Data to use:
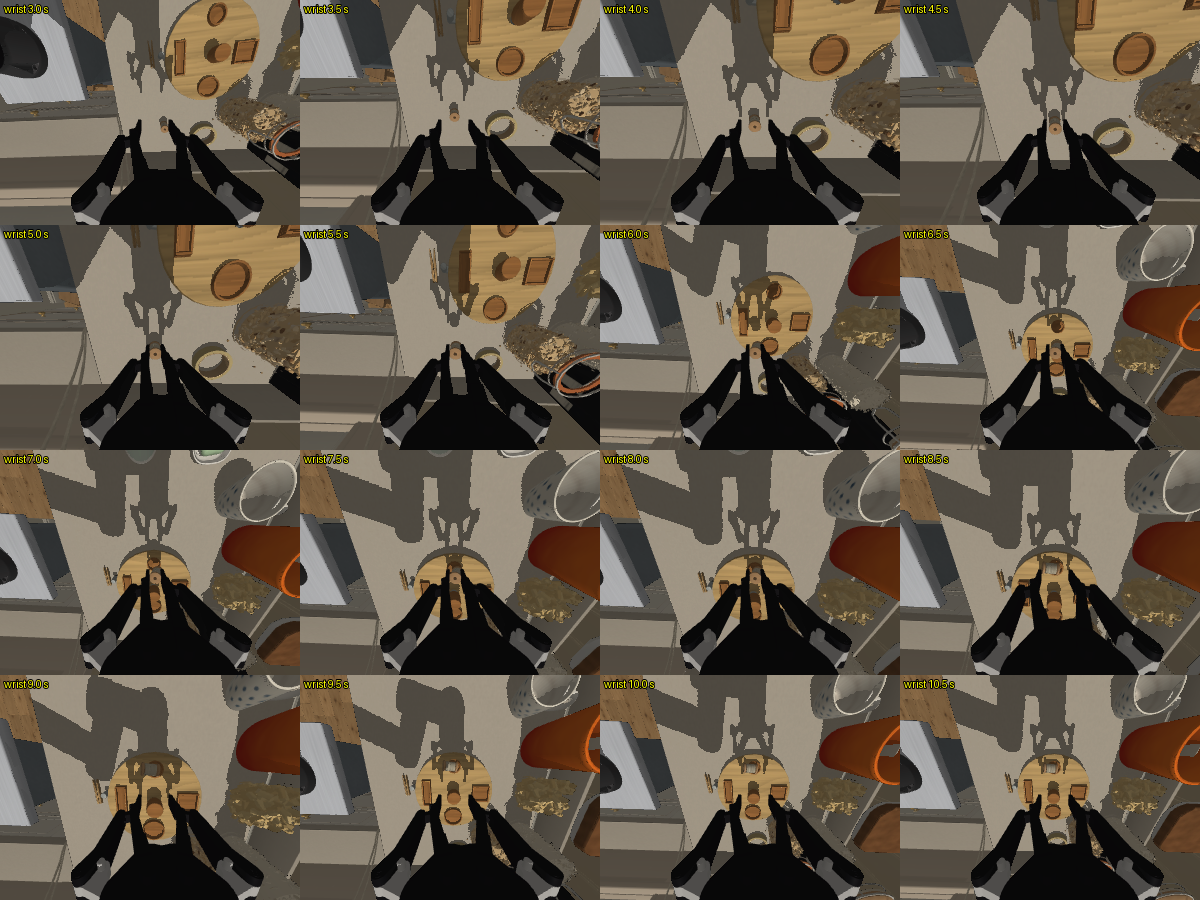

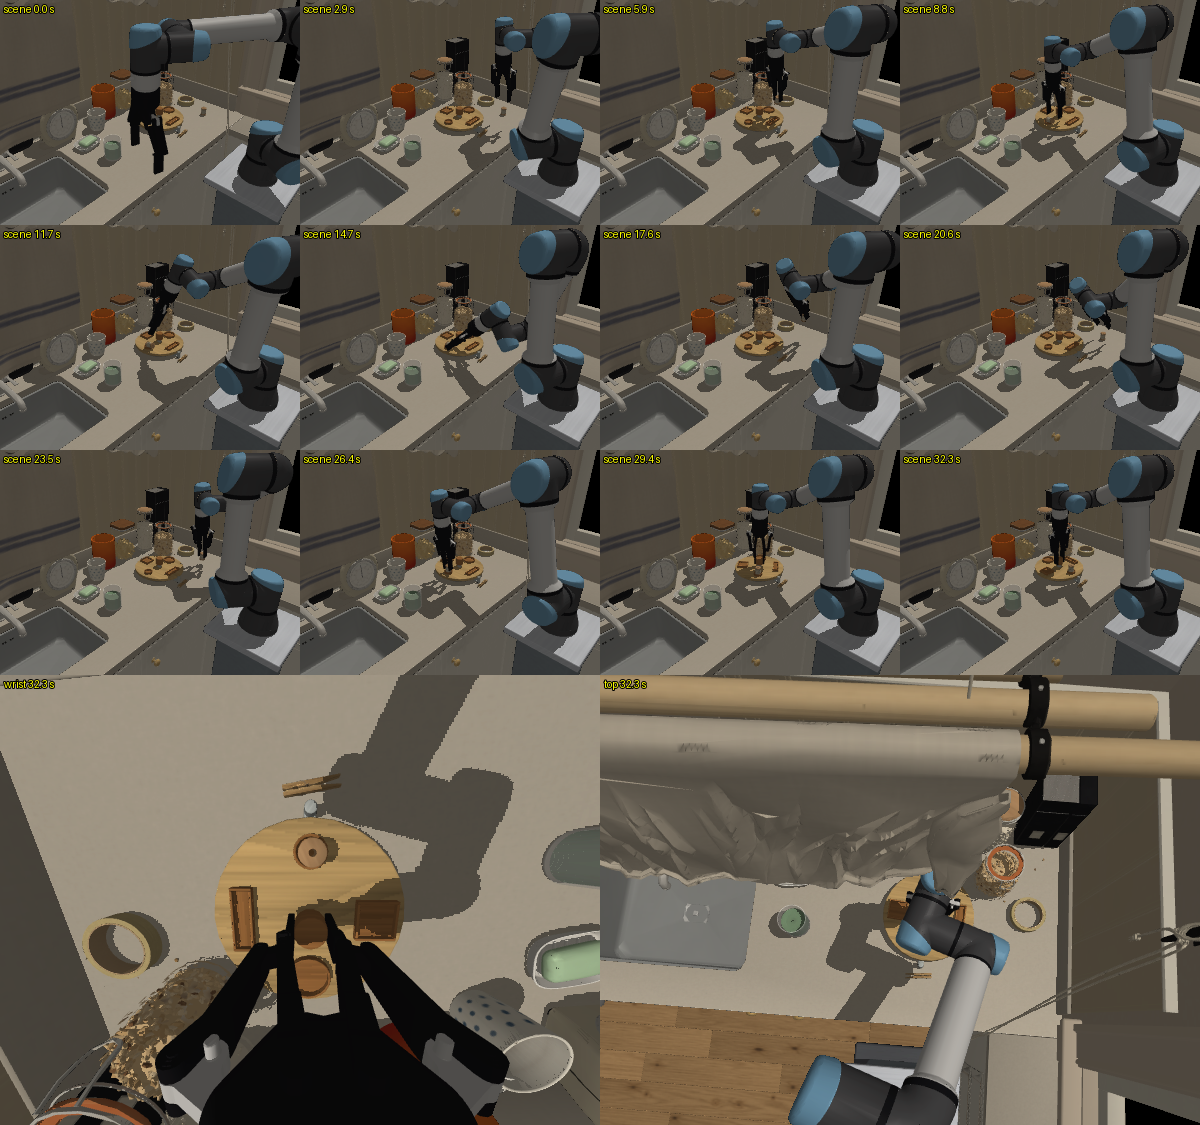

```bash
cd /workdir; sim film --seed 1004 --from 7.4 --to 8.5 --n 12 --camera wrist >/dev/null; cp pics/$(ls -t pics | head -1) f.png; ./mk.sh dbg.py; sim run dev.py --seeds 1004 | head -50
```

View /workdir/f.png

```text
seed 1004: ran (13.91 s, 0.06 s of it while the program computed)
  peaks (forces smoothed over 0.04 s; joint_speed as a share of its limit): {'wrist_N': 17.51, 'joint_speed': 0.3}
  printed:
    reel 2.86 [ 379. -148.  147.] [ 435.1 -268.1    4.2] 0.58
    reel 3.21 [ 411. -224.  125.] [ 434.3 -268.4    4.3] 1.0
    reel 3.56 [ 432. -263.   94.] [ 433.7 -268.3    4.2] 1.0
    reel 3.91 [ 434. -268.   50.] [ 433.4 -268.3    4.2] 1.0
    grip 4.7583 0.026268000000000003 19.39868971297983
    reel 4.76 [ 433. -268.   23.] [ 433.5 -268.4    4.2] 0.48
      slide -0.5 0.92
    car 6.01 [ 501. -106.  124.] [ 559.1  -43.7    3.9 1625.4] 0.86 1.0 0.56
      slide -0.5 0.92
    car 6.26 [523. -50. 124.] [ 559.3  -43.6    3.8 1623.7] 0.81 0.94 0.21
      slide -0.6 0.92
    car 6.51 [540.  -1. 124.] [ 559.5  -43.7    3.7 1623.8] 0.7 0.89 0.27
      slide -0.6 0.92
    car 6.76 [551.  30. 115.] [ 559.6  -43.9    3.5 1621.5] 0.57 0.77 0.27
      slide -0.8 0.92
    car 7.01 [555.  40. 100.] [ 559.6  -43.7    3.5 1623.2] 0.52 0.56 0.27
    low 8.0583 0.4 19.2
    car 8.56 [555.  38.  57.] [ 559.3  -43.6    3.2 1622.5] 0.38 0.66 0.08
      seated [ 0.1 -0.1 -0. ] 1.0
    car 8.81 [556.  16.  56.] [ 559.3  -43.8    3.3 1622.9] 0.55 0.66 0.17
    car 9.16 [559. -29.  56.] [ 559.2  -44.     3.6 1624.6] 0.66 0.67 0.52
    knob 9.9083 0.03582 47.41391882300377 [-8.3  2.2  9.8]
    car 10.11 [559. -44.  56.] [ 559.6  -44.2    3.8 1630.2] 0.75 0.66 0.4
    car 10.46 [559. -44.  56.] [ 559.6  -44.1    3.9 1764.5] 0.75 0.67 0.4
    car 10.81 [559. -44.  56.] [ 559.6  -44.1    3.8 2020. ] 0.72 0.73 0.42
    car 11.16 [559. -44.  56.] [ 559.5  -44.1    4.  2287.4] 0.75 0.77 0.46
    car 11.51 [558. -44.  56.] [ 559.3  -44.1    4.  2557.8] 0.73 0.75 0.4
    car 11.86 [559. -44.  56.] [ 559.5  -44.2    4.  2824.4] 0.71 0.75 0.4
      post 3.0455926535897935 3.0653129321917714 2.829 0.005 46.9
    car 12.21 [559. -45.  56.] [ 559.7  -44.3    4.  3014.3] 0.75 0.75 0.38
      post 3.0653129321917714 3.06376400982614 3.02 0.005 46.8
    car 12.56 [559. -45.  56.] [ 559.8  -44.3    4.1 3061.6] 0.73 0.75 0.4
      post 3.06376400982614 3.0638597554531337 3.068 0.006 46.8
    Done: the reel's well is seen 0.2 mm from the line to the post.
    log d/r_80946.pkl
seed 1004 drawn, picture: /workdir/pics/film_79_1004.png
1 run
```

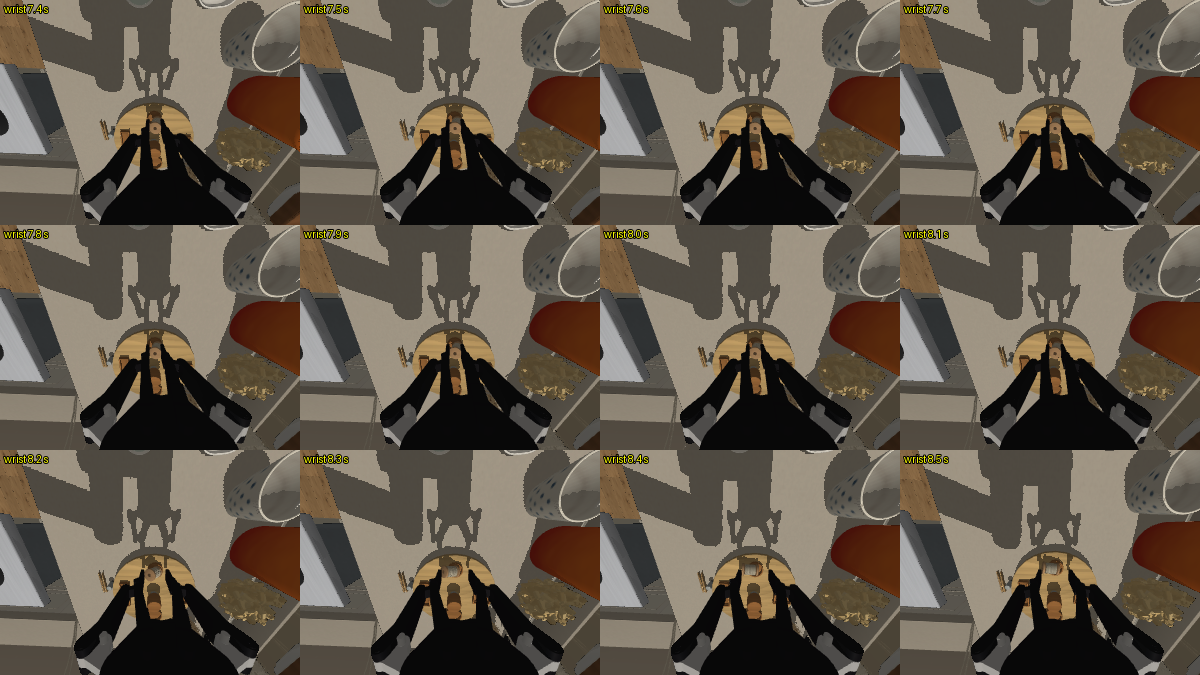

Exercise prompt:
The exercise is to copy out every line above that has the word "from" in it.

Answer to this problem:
cd /workdir; sim film --seed 1004 --from 7.4 --to 8.5 --n 12 --camera wrist >/dev/null; cp pics/$(ls -t pics | head -1) f.png; ./mk.sh dbg.py; sim run dev.py --seeds 1004 | head -50
    Done: the reel's well is seen 0.2 mm from the line to the post.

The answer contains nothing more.